Há que se observar também que os asiáticos, dadas as suas fisionomias que diferem muito dos ocidentais, acabavam chamando a atenção por suas diferenças. Atualmente, muitos coreanos e chineses dominam o bairro da Liberdade em São Paulo, mas são confundidos com os japoneses e seus descendentes.

Outro fenômeno positivo é que mediante casamentos, muitos brasileiros de diferentes etnias estão se miscigenando, ajudando a formar uma população realmente brasileira, demonstrando que os preconceitos raciais aqui são menores, ainda que sempre existentes. Alguns programas das televisões também procuram ressaltar somente as contribuições positivas, como da educação, quando também existem preocupações, notadamente no Japão, como o elevado número de suicídios, que merecem atenções das autoridades daquele país. Mas, no balanço geral, tudo indica que a contribuição dos imigrantes japoneses é positiva e reconhecida pela população brasileira.


2 Comentários para “Pequenos Reparos nos 110 Anos dos Japoneses no Brasil”

  1. Carlos Abreu
    1  escreveu às 18:26 em 20 de julho de 2018:

    Sr.
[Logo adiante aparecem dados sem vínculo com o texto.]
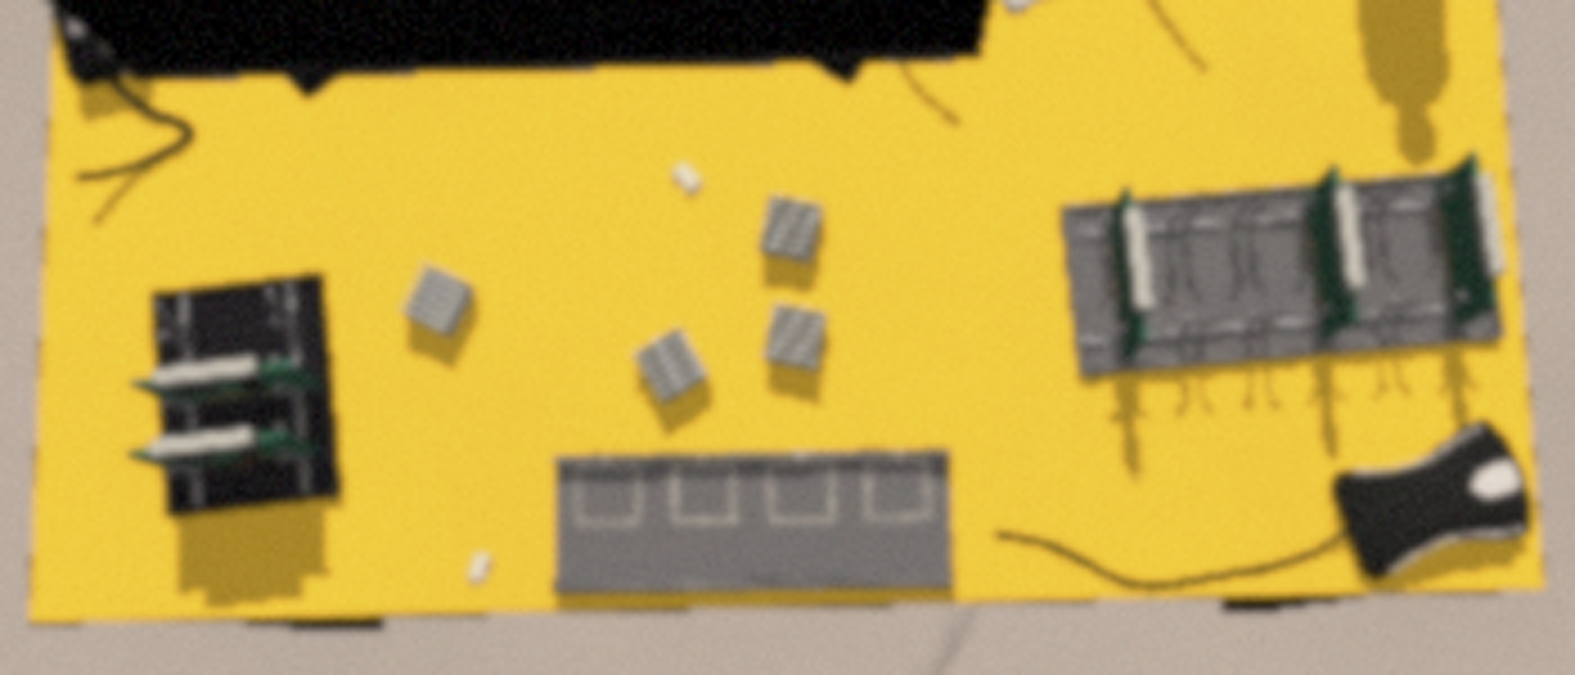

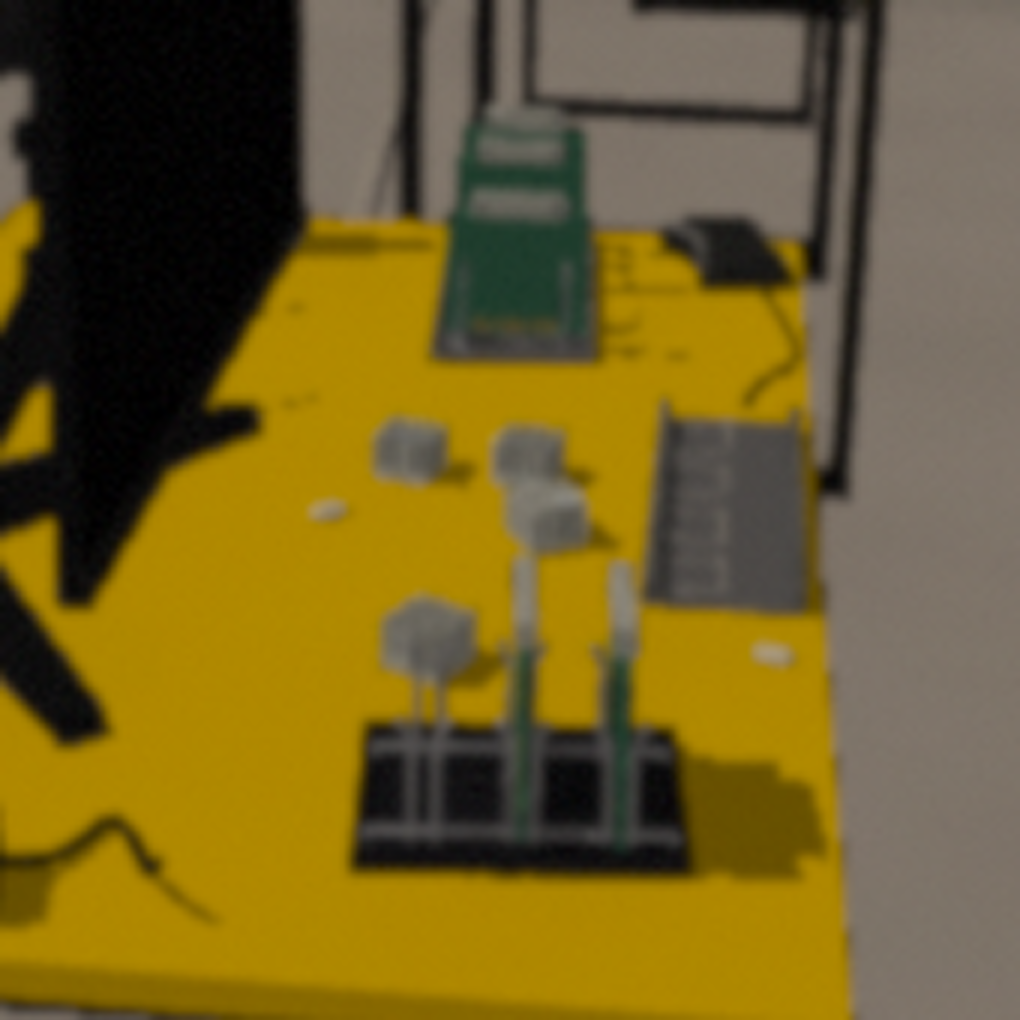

Paulo, por favor me corrija se eu estiver errado, mas existe uma diferença entre número de imigrantes e colônia (comunidade), não? Como colônia, entendo que significa dizer uma aglomeração fechada vivendo / mantendo seus próprios costumes. Quando estudamos a língua japonesa mais profundamente, ficamos conhecendo o koronia-go, que é o japonês falado por aqueles que para cá vieram e que não sofreu influência das mudanças do Japão moderno. Mesmo lá, no museu (em kobe) de onde partiram os primeiros japoneses, eles se referem ao Brasil como colônia ‘cápsula do tempo’. Não conheço uma “colônia” japonesa semelhante nos EUA, como temos no Brasil. O senhor conhece?

  2. Paulo Yokota
    2  escreveu às 10:34 em 23 de julho de 2018:

    Caro Carlos Abreu,

    Eu pessoalmente não aprecio a expressão “colônia”, pois para mim veio da época em que havia uma metrópole, como Portugal e Brasil, além de muitos países europeus e suas colônias. Entendo que “comunidade” seja mais adequada, por incluir os imigrantes e seus descendentes, como V. sugeriu, mais aberta. No caso dos japoneses como europeus que vieram como imigrantes para o Brasil, houve uma deterioração cultural, gerando até o que V. chamou de “koronia-go”, que nem é japonês e muito menos português. Por exemplo, muitos descendentes de japoneses continuam usando uma moeda que não existe, o “miru” que seria uma adaptação do mil reis até hoje, que nem sei bem se seria um real hoje. Nos Estados Unidos, pelo que sei, por causa do isolamento de japoneses e seus descendentes durante a guerra em acampamentos que hoje estão sendo usados para acomodarem até crianças de imigrantes ilegais, foram obrigados a usarem o inglês, deixando de usar o japonês, não havendo uma mistura como no Brasil e algumas palavras adaptadas. Como chegou a haver Batalhão de nipo-americanos que foram enviados para a Europa como soldados, eles tiveram contatos com alguns pracinhas nipo-brasileiros e estranhavam que as tropas brasileiras tinham descendentes de africanos, japoneses, e muitos outros. (Está no livro “Um médico brasileiro no front” – diário de Massaki Udihara na II Guerra Mundial que ajudei a transformar num livro). Hoje, com muitos casamentos de pessoas de etnias diferentes no Brasil, mesmo com o destaque de algumas contribuições de imigrantes, acredito que esteja havendo uma maior integração, como foi possível ver no Festival do Japão deste ano. Acho que o Brasil é mais aberto que muitos outros países, a ponto de no bairro da Liberdade em São Paulo, haver hoje mais coreanos e chineses, mas continua sendo conhecido como japonês, quando o mais adequado seria asiático. Certamente muitos descendentes de japoneses do Brasil não conhecem o atual Japão, que continua também mudando, ainda que num ritmo menos acelerado do que seria desejável. Nos Estados Unidos conheci nikkeis em Havaí, na Califórnia como em Nova York, mas na sua maioria não usam o idioma japonês, mas somente o inglês.